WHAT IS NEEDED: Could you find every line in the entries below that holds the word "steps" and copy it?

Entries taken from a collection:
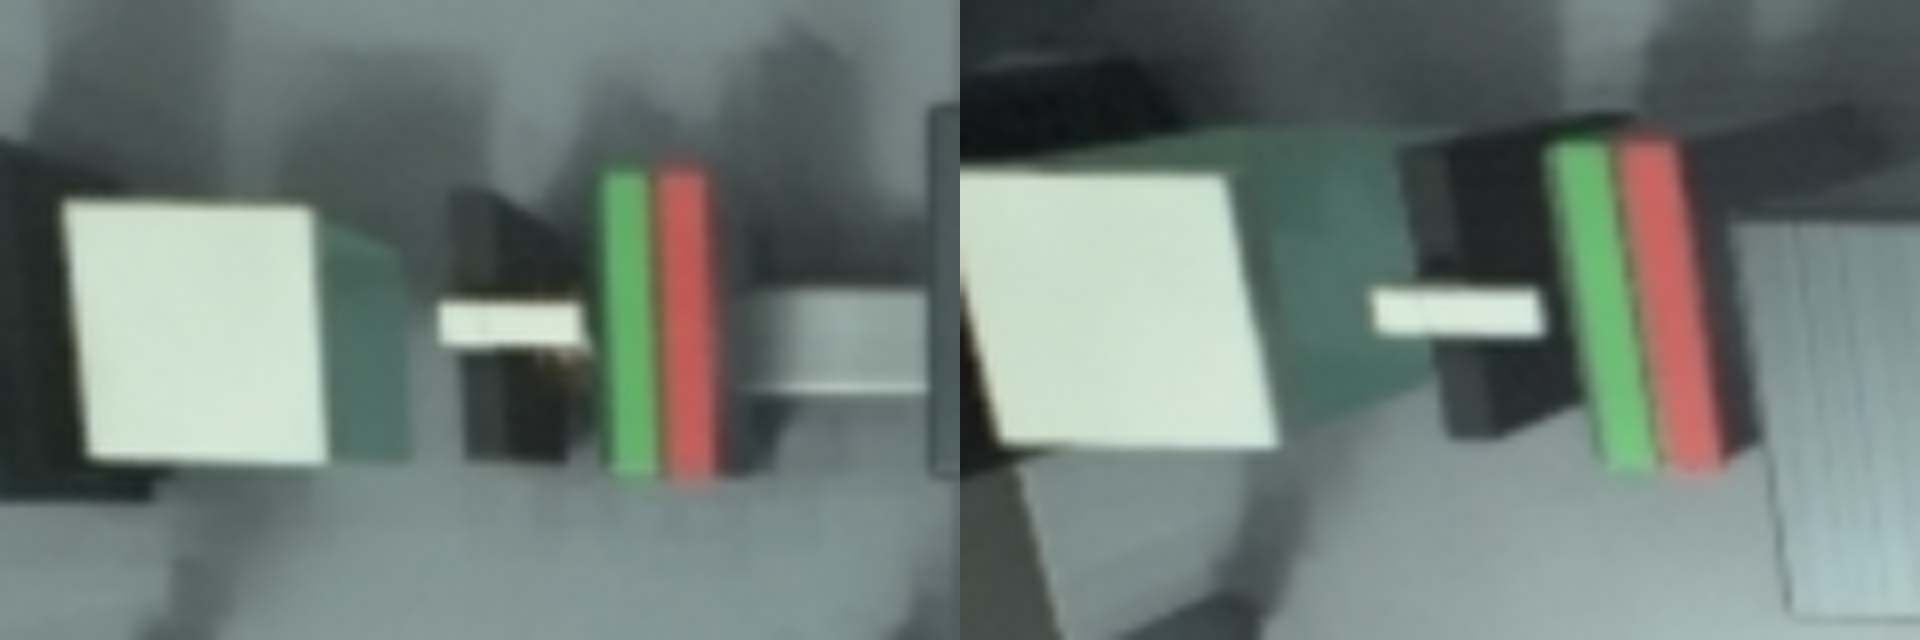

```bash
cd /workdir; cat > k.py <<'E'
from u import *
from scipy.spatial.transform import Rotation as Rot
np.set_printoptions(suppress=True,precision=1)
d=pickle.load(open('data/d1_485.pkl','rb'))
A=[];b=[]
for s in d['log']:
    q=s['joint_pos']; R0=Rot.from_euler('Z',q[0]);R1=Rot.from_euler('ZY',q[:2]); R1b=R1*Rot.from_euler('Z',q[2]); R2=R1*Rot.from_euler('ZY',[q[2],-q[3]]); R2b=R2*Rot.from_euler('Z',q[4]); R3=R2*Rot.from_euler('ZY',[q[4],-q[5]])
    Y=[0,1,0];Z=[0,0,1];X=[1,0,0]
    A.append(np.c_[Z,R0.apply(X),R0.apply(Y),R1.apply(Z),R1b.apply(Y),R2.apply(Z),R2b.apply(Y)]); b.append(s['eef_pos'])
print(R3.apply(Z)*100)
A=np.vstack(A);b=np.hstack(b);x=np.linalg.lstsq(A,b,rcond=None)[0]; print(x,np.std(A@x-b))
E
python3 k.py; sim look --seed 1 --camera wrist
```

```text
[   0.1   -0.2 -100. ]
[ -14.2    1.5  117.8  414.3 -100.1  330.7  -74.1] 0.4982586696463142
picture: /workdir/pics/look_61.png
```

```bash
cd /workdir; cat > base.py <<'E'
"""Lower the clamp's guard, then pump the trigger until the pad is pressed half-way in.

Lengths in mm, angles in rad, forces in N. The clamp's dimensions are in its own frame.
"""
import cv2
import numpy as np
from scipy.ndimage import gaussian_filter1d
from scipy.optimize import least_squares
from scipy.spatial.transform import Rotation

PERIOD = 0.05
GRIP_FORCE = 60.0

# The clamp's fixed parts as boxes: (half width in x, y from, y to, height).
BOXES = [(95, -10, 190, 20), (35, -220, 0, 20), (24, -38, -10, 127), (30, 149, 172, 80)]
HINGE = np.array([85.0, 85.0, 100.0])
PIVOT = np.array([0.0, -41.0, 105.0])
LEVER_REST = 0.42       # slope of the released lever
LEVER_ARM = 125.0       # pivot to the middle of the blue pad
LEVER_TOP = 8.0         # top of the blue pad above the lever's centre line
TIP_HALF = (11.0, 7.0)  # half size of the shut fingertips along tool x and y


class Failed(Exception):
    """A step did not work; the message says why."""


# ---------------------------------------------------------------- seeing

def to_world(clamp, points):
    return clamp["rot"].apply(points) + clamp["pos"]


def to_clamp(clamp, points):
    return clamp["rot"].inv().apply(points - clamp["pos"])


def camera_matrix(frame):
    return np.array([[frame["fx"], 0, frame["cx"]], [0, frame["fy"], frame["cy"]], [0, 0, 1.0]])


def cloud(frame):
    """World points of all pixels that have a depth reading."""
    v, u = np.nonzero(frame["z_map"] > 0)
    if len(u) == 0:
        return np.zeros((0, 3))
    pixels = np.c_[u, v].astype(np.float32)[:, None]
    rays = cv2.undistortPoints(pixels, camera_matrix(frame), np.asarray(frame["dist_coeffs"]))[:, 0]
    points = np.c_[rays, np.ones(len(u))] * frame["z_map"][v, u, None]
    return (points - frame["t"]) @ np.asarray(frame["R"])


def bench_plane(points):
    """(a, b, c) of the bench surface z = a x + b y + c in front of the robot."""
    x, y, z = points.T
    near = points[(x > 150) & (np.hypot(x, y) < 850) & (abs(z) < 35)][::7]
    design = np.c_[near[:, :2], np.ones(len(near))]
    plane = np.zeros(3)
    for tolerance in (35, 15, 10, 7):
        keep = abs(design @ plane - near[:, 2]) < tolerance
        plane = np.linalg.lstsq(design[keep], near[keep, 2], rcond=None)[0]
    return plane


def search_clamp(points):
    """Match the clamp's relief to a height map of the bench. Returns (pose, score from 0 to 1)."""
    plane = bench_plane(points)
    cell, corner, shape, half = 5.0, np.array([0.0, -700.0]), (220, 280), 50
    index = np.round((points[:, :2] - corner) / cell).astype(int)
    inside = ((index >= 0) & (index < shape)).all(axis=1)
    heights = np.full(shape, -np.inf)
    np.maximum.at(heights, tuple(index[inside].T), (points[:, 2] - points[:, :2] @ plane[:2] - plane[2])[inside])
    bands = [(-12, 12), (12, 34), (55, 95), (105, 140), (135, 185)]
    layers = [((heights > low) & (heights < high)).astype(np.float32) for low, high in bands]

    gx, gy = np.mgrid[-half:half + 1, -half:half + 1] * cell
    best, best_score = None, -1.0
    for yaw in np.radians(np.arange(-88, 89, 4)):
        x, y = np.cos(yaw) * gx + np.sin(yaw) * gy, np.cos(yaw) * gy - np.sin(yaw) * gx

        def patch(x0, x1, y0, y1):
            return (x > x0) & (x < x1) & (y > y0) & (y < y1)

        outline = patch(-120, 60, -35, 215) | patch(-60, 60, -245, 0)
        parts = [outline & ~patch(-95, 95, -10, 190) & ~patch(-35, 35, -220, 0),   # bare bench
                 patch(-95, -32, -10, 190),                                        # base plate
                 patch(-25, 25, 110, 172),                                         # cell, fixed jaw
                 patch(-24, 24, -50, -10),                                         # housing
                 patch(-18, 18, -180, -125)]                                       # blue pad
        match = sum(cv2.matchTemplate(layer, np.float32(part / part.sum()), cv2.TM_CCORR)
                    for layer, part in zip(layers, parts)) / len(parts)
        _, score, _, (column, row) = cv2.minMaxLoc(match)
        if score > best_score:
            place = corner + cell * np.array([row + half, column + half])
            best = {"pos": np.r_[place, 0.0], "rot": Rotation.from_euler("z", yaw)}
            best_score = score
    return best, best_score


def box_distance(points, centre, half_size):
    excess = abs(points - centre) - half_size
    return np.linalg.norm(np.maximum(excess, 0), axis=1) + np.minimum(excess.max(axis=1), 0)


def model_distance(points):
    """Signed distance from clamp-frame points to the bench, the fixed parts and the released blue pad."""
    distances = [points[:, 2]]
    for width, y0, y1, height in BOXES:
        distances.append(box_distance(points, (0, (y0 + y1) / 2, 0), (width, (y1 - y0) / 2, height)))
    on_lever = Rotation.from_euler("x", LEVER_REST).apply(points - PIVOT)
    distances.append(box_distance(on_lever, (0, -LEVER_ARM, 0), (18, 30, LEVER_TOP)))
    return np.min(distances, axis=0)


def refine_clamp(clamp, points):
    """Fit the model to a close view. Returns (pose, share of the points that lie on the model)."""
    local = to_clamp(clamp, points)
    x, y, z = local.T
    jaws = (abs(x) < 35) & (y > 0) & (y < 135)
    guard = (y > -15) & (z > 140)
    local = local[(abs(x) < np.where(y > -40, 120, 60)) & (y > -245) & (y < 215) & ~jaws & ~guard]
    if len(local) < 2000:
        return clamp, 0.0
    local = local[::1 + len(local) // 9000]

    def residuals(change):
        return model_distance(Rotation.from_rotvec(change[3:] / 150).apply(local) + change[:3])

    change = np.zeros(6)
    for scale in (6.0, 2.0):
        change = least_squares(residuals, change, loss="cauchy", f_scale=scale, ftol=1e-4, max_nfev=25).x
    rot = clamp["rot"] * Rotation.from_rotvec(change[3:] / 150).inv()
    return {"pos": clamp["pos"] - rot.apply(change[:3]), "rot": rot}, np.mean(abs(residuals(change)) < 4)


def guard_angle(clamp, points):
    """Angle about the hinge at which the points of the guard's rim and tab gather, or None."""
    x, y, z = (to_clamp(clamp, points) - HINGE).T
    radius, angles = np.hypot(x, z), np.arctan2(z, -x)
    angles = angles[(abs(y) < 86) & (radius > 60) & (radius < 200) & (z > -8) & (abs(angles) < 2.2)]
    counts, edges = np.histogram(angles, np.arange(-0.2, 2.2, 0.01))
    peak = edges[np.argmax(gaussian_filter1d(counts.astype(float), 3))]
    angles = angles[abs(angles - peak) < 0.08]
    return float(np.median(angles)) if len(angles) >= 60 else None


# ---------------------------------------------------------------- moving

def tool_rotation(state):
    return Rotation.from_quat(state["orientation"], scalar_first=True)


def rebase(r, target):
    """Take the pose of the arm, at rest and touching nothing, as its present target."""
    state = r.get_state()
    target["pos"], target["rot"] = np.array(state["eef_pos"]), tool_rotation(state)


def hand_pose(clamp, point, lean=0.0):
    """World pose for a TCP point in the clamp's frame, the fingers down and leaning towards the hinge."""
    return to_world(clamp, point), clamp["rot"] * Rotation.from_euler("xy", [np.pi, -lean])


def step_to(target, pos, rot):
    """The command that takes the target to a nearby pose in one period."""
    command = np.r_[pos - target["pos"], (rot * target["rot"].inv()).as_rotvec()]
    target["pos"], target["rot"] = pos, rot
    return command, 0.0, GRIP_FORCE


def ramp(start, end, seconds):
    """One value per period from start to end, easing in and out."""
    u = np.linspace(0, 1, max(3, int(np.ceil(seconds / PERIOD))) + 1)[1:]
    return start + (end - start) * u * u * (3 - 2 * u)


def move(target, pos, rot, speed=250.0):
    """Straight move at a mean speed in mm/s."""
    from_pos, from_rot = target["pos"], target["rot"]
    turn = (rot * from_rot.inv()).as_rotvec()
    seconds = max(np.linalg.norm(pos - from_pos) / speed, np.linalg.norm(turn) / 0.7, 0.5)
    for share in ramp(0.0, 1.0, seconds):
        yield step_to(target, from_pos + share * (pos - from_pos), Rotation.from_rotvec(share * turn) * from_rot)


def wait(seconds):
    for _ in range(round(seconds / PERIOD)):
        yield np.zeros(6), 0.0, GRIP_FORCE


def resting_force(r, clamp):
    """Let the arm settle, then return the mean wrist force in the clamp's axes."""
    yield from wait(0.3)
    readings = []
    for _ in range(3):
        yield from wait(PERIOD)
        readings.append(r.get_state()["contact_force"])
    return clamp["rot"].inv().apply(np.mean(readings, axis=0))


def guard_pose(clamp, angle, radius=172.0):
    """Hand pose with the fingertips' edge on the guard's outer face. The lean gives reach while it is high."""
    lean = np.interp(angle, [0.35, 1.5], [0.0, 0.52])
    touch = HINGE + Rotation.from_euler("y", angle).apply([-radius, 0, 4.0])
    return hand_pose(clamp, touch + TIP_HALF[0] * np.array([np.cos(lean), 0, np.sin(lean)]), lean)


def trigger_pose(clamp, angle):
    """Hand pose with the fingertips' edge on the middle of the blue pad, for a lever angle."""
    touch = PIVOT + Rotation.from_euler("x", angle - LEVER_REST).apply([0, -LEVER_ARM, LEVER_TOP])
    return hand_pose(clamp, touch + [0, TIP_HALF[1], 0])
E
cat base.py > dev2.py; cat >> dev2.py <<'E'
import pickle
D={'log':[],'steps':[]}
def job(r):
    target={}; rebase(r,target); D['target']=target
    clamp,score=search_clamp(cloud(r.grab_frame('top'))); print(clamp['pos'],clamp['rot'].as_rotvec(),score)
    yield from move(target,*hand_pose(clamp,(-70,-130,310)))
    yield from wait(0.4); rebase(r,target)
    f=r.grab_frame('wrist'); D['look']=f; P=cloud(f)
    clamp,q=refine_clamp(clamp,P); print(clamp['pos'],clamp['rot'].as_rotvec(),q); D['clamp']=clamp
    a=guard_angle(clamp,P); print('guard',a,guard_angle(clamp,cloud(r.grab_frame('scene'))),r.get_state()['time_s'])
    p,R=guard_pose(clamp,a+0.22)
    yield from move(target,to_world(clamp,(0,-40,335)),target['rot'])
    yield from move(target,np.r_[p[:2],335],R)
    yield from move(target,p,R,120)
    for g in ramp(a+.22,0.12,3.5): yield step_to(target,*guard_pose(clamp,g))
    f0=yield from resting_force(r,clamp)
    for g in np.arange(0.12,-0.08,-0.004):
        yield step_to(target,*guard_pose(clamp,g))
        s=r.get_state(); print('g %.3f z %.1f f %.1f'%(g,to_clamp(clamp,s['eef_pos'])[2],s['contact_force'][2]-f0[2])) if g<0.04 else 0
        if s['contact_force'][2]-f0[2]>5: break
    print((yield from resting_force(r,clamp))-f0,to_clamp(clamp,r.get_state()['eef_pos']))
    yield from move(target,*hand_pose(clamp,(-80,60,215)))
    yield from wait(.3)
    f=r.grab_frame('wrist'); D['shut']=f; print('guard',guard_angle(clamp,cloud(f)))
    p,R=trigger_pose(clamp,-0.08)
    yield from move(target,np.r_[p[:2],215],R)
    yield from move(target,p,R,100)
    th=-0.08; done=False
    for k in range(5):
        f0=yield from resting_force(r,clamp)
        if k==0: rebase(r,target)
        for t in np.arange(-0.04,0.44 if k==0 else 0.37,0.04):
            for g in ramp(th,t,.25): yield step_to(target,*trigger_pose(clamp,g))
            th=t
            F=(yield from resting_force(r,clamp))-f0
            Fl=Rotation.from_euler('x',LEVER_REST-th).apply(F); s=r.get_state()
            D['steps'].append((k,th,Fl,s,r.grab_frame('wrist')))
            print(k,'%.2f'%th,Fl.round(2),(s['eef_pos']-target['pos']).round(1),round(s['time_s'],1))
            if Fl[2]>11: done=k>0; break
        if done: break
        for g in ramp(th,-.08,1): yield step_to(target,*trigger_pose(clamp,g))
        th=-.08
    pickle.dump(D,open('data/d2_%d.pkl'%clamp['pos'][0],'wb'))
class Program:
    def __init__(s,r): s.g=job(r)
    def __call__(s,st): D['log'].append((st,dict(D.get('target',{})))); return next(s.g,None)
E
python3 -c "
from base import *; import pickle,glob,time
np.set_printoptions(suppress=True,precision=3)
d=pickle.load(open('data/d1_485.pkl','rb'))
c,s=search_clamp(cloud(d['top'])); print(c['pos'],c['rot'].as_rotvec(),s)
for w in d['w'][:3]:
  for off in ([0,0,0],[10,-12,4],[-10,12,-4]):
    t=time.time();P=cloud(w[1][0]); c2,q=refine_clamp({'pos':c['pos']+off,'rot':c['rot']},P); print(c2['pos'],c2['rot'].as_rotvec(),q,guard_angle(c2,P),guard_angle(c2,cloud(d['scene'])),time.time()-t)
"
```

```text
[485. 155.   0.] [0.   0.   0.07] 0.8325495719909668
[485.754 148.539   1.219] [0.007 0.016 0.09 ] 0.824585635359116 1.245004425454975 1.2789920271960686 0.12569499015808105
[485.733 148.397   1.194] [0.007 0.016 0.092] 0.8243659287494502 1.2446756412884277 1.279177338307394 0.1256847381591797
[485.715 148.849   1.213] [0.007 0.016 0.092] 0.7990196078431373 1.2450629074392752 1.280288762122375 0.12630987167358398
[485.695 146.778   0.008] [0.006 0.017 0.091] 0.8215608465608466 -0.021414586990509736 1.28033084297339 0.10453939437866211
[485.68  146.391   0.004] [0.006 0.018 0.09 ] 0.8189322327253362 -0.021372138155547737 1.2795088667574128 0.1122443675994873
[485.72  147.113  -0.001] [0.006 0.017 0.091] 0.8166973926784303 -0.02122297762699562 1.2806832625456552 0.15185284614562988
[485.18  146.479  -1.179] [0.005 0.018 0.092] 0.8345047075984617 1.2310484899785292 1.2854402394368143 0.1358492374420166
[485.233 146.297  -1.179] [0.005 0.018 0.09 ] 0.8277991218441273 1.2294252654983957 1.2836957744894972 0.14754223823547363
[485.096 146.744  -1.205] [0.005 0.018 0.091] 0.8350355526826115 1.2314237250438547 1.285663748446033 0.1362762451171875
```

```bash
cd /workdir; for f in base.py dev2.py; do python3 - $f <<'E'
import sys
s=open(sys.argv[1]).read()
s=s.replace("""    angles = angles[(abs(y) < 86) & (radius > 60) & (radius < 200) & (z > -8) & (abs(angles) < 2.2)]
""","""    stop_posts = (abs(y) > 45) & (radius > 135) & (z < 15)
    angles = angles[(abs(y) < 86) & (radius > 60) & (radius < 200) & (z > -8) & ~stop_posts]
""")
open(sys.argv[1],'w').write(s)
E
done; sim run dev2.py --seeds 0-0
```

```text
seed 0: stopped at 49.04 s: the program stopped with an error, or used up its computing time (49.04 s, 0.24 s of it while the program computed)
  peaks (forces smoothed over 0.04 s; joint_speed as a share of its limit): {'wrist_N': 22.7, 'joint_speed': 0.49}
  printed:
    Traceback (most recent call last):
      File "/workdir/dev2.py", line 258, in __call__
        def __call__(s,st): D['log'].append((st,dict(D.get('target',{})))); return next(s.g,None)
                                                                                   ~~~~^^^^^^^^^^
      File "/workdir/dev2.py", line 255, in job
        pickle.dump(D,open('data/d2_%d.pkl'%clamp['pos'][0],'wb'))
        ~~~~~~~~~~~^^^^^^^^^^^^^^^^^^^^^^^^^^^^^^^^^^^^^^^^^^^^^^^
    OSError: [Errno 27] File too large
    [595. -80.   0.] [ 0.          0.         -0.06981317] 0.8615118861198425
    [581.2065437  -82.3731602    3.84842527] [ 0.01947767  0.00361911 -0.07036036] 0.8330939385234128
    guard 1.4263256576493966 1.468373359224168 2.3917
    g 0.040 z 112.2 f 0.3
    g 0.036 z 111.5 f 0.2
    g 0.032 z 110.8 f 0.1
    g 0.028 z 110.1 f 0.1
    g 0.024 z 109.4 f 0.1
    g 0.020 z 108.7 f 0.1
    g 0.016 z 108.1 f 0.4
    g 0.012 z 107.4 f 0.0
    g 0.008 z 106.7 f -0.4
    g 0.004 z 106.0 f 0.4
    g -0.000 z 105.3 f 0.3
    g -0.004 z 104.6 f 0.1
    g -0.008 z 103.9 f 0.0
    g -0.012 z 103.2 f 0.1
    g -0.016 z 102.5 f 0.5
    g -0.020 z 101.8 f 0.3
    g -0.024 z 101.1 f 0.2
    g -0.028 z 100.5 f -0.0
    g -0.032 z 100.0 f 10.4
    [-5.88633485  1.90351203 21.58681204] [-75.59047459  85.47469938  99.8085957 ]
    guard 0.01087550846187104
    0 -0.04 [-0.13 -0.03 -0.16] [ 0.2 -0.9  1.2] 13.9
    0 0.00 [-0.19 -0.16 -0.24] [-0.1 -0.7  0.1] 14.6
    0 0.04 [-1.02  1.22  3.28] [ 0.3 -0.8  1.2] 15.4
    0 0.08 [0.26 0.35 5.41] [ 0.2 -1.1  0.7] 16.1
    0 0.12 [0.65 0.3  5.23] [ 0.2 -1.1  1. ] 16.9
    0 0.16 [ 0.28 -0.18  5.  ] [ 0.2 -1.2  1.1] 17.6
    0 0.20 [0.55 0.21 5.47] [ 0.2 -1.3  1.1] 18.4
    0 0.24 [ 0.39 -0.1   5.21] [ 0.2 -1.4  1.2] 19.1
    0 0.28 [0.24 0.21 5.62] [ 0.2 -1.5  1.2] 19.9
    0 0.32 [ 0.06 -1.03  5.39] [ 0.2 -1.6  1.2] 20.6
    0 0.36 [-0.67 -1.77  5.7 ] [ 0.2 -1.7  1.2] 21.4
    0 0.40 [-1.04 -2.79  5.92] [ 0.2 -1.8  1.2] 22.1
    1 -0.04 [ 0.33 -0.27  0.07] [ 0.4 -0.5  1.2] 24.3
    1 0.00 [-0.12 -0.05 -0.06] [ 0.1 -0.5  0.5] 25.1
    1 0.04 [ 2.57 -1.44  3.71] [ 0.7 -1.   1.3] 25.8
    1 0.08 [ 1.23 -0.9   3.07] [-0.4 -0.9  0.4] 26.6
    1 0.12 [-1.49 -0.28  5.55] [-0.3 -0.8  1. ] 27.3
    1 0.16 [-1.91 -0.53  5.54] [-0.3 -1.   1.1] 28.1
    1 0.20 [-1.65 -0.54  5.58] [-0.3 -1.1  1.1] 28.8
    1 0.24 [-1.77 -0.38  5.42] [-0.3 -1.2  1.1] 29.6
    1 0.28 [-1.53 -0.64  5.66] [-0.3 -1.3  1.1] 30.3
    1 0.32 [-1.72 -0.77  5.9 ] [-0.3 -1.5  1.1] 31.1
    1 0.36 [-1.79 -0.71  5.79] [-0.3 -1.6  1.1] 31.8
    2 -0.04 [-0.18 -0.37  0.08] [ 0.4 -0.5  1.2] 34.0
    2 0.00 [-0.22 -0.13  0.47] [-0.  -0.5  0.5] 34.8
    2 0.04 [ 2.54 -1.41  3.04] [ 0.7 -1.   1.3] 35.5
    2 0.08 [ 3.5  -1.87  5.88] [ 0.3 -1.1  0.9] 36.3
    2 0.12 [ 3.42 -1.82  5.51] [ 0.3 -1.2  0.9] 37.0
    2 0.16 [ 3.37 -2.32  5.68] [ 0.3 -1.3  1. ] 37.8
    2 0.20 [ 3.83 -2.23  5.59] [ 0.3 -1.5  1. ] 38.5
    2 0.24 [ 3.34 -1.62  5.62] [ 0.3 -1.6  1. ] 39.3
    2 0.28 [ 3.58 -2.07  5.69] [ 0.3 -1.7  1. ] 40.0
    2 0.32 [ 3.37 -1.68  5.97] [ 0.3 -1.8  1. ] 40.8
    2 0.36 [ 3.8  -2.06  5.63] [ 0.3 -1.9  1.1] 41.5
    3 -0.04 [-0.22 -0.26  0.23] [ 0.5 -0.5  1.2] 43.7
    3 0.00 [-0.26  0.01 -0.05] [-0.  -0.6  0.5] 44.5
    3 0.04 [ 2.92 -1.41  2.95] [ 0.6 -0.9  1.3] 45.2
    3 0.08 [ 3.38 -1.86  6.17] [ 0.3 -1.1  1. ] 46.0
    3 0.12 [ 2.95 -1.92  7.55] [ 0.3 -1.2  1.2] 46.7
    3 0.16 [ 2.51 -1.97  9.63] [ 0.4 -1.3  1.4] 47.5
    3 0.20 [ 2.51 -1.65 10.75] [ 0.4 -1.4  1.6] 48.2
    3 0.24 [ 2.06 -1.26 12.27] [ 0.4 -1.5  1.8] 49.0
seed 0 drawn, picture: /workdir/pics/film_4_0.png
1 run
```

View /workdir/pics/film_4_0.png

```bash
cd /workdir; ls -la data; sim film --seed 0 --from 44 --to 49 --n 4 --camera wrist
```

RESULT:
D={'log':[],'steps':[]}
            D['steps'].append((k,th,Fl,s,r.grab_frame('wrist')))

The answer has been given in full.